Ewa Kopacz to najlepszy, Pana zdaniem, wybór?
Dla mnie to wybór najbardziej oczywisty. Jako pierwsza wiceprzewodnicząca partii niejako z klucza może przejąć stery. Do tego była przygotowywana, jeśli by się coś takiego wydarzyło. Nikt z nas jednak nie zakładał, że to będzie tak szybko. Ale ta funkcja pierwszej wiceprzewodniczącej była po to właśnie stworzona. Jako marszałek Sejmu jest drugą osobą w państwie. Była też ministrem zdrowia. A to resort, który sam w sobie jest wyzwaniem - wiem coś o tym - i daje nieprawdopodobną szkołę także zarządzania w kryzysie. Więc to był pierwszy i oczywisty wybór. A czy jedyny? Jasne, że nie. Ale skoro okazało się, że Elżbieta Bieńkowska też odchodzi do Brukseli, to wybór Ewy Kopacz na premiera był oczywistą oczywistością, jak mawia klasyk.

Rozumiem, że Pan nie należy do tej grupy samców alfa, którzy twierdzą, że ona sobie nie poradzi, bo jest histeryczna, rozchwiana emocjonalnie, trzaska drzwiami.
To krzywdzące opinie. Bo co to znaczy rozchwiana emocjonalnie? Tak często mówią o niej politycy, którzy mają kłopot z własną charyzmą. Na czym niby ta histeria ma polegać? Co ona robi takiego innego? Była na poligonie, przez który nie przeszedłby żaden z tych krytykantów. Żaden z nich nie był ministrem zdrowia w czasie kryzysu, w czasie katastrofy smoleńskiej, w czasie tak niezwykle trudnym dla wszystkich. I ona sobie radziła, bez histerii. Dawała radę. A mówienie o tym, że jak kogoś "opierdzieli" to oznaka histerii, jest nieporozumieniem. Bo to się każdemu zdarza, kobiecie i mężczyźnie.

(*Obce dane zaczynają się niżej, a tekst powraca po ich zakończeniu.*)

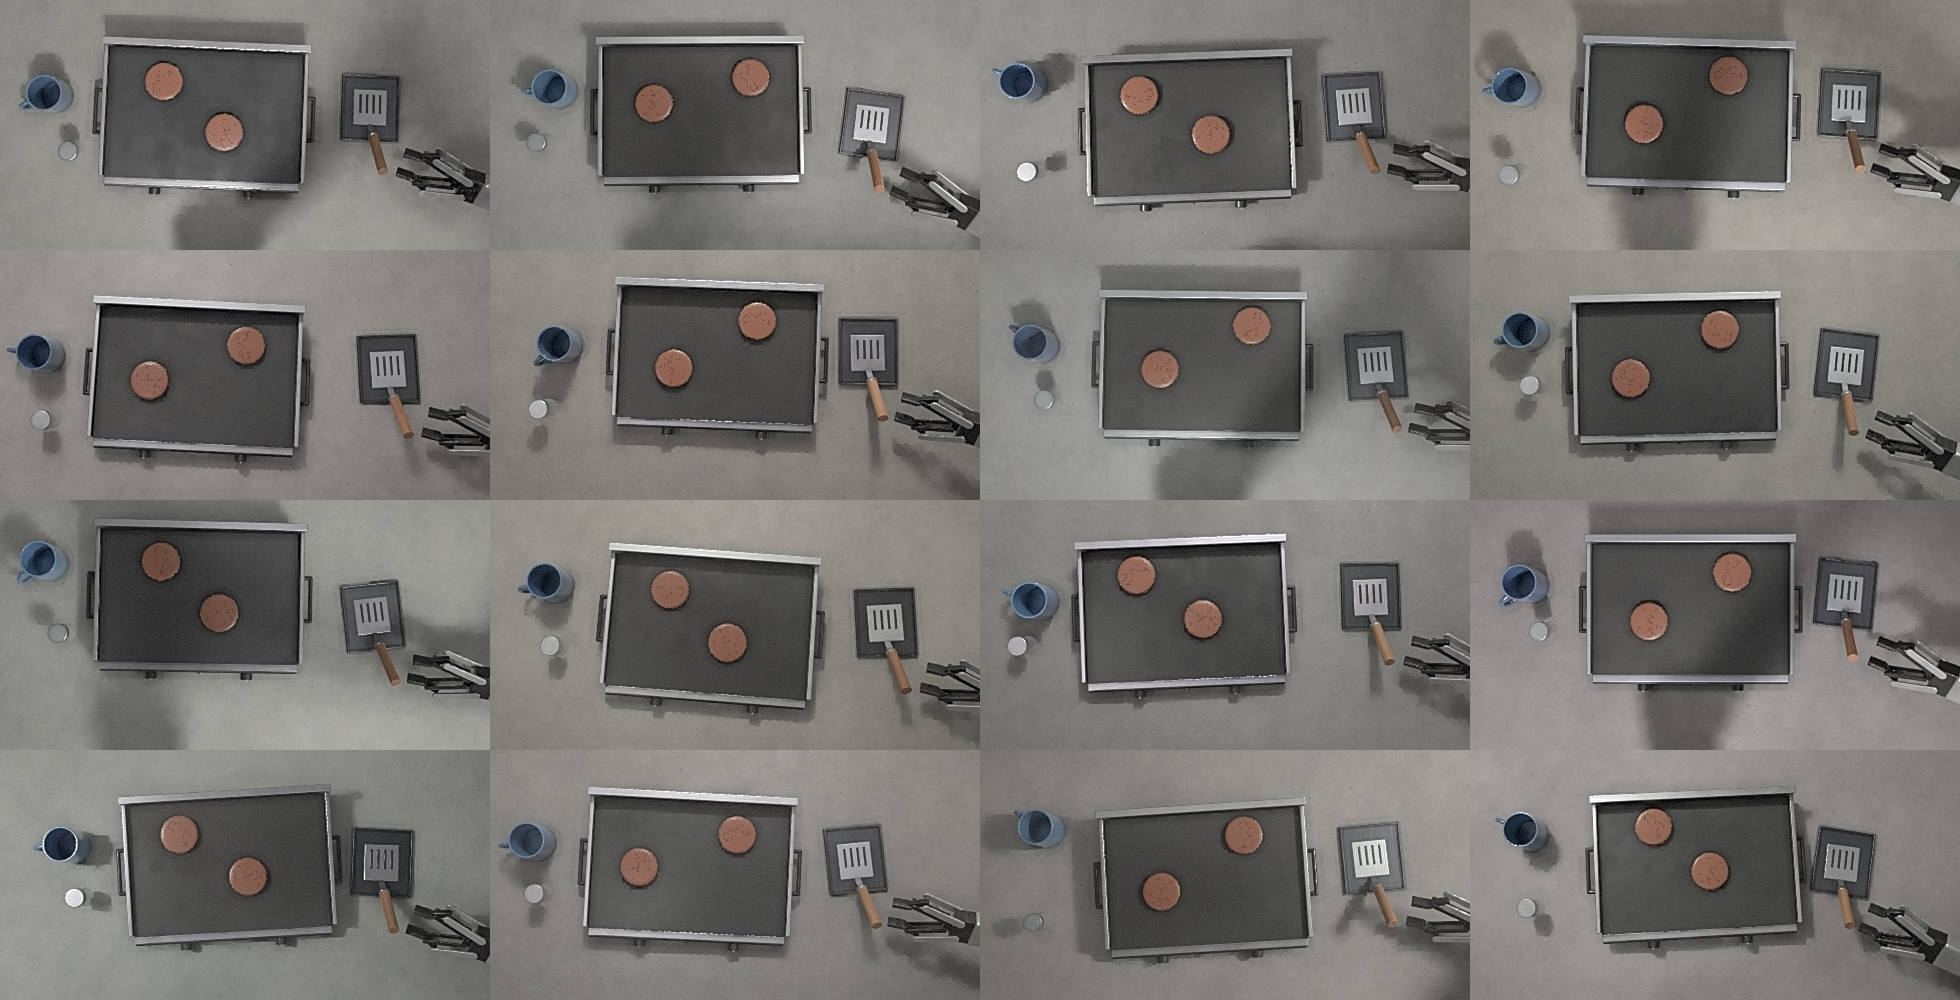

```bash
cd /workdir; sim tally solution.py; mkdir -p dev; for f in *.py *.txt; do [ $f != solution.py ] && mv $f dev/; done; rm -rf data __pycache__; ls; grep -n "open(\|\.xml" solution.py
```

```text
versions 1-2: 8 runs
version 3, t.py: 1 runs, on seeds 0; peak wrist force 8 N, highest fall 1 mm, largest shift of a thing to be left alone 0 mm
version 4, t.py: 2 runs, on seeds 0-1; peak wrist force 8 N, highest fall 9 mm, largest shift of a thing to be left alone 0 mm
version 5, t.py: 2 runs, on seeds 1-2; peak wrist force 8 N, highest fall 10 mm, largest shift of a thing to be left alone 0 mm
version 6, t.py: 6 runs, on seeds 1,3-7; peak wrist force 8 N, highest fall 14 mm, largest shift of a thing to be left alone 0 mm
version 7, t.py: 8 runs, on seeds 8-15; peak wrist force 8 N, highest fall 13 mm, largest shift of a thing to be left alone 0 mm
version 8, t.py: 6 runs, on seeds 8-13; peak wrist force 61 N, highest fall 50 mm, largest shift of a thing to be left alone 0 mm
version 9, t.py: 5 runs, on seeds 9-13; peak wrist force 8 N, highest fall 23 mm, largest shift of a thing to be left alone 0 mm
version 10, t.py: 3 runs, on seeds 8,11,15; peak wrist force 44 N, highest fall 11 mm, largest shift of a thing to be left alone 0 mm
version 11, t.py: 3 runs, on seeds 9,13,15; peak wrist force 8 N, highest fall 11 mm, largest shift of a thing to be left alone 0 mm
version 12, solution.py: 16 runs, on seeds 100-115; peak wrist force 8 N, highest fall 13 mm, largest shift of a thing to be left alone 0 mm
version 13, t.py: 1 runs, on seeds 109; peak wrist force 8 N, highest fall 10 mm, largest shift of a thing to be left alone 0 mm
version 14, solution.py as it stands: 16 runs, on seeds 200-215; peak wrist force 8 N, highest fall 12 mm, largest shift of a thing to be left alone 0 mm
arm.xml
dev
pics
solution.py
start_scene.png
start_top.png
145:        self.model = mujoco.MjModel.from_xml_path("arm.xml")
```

Ewa Kopacz ma cechy wodza? Bo teraz partiami rządzą wodzowie, a nie liderzy.
Mam nadzieję, że do końca 2015 roku, czyli do zakończenia wszystkich wyborczych kampanii, szefem partii nadal będzie Donald Tusk. Ale takich cech przywódczych, jakie ma Donald Tusk, takiej charyzmy, nie zdobywa się przez rok. Nie wystarczy wejść w jego buty, żeby zostać niekwestionowanym przywódcą i charyzmatycznym wodzem, którego zdanie decyduje o wszystkim. Takiego drugiego człowieka jak Donald Tusk nie ma w Platformie. Jest kilka osób z autorytetem i z przywództwem wpisanym w geny, ale to trzeba jeszcze udowodnić. Nie można jednak stawiać zarzutu, że Ewa Kopacz jest inna niż Donald Tusk. Bo jest. Każdy jest inny. I nie da się tak łatwo takiej wyrwy po Tusku zasypać. Ale z drugiej strony trzeba podjąć to wyzwanie i być może kreować inne przywództwo, z inną charyzmą. Może bardziej kolegialne niż autorskie. Jednak to przewodniczący partii będzie tą lokomotywą, która pociągnie platformerski pociąg.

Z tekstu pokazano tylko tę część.